Tags: #Ciencia Ficción, Infantil y juvenil

Puro (15 page)

A Pressia le da la sensación de que tiene algo ligero, etéreo, como con alas, en el pecho, atrapado entre las costillas, igual que
Freedle
en su jaula, igual que la mariposa manufacturada que lleva en la bolsa.

—Estoy intentando llegar a la calle Lombard —le dice, casi sin aliento. Pressia se pregunta si su voz tiene también una naturaleza distinta. Quizá más clara, más suave. ¿Así es la voz de alguien que no lleva años respirando ceniza?—. El ciento cincuenta y cuatro de la calle Lombard, para ser exactos. Una larga hilera de casas con verjas de herrería.

—No es bueno que te dejes ver tanto —le aconseja Pressia—. Es peligroso.
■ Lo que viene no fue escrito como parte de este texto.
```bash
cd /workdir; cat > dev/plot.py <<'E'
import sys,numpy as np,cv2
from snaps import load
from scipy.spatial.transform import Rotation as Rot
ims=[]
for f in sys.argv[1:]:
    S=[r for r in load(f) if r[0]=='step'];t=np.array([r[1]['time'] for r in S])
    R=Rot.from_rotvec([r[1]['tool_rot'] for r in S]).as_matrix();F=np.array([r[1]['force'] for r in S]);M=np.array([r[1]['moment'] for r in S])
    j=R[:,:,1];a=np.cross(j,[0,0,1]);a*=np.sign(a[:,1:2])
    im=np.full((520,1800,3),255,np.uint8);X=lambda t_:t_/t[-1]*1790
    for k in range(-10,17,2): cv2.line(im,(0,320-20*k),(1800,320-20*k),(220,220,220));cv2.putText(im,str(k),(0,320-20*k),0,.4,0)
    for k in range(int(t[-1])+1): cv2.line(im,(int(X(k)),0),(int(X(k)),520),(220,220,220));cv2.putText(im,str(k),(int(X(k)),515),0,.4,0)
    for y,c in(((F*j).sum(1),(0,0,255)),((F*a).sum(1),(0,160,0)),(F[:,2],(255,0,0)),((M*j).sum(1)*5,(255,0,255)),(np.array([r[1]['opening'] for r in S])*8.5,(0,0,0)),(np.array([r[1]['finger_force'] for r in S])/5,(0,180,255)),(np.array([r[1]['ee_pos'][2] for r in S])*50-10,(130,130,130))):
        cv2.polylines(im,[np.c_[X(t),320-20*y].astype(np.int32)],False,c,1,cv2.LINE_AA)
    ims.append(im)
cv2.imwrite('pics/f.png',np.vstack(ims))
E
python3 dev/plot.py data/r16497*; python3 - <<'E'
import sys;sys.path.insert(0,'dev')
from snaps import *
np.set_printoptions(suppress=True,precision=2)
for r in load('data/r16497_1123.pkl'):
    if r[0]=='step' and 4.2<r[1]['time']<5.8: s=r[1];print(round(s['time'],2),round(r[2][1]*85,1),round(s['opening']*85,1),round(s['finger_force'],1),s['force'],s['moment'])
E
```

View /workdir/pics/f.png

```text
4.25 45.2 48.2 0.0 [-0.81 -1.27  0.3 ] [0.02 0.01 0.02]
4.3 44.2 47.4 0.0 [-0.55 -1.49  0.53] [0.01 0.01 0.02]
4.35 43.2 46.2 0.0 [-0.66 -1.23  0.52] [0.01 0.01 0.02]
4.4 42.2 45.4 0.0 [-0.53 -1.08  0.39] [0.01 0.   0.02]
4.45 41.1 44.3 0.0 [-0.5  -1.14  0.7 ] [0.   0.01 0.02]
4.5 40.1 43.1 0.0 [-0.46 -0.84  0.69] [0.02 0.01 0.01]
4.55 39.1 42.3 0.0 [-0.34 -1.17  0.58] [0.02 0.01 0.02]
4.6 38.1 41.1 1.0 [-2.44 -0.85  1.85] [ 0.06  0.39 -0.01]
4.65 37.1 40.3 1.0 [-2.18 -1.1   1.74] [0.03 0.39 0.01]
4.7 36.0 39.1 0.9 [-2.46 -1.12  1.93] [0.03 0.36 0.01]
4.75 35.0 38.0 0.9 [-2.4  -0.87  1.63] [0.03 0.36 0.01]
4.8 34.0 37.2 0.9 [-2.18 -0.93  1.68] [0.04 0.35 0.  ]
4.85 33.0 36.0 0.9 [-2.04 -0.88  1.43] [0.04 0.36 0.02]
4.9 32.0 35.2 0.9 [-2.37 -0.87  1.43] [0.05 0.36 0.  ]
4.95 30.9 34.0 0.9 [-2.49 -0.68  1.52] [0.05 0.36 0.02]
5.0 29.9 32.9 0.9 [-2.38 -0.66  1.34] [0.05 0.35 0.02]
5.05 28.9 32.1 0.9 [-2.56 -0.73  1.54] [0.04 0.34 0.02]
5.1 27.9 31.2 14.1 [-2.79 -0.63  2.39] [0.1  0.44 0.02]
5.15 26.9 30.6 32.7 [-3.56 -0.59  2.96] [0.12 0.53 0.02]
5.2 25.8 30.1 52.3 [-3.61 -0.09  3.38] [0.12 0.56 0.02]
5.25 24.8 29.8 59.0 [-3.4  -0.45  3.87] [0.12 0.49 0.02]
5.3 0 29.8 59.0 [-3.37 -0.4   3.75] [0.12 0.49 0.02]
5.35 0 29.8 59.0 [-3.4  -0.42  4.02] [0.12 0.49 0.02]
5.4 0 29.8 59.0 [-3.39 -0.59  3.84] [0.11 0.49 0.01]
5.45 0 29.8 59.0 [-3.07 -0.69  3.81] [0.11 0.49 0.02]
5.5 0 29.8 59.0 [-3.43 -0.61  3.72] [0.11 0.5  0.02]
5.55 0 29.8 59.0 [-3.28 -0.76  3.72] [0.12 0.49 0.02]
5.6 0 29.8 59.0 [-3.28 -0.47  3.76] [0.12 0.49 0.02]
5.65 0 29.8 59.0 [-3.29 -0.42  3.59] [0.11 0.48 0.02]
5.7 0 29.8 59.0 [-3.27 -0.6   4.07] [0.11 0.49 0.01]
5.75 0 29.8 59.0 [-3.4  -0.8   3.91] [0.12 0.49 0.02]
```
—Ya me he dado cuenta. —El chico da un paso hacia ella y al punto se detiene. Tiene un lado de la cara ligeramente cubierto de ceniza—. No sé si debería fiarme de ti.

Acaba de ser vapuleado por un amasoide, es normal que recele un poco. Pressia adelanta el pie que tiene descalzo.

—He tirado mi zapato para distraer al amasoide que ha estado a punto de matarte. Ya te he salvado la vida una vez.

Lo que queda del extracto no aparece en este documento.